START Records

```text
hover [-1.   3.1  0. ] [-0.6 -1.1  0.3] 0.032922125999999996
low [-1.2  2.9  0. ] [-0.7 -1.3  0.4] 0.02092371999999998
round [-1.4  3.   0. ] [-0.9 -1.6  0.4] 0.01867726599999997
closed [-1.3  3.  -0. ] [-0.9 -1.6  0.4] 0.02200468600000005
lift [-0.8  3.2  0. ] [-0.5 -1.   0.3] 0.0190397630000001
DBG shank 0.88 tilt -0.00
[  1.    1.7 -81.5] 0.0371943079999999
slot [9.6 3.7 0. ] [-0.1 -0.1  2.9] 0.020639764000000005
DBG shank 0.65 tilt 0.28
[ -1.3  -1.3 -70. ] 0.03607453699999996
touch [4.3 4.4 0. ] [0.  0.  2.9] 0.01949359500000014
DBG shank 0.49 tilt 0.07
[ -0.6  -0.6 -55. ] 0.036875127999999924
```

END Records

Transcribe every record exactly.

```text
hover [-1.   3.1  0. ] [-0.6 -1.1  0.3] 0.032922125999999996
low [-1.2  2.9  0. ] [-0.7 -1.3  0.4] 0.02092371999999998
round [-1.4  3.   0. ] [-0.9 -1.6  0.4] 0.01867726599999997
closed [-1.3  3.  -0. ] [-0.9 -1.6  0.4] 0.02200468600000005
lift [-0.8  3.2  0. ] [-0.5 -1.   0.3] 0.0190397630000001
DBG shank 0.88 tilt -0.00
[  1.    1.7 -81.5] 0.0371943079999999
slot [9.6 3.7 0. ] [-0.1 -0.1  2.9] 0.020639764000000005
DBG shank 0.65 tilt 0.28
[ -1.3  -1.3 -70. ] 0.03607453699999996
touch [4.3 4.4 0. ] [0.  0.  2.9] 0.01949359500000014
DBG shank 0.49 tilt 0.07
[ -0.6  -0.6 -55. ] 0.036875127999999924
```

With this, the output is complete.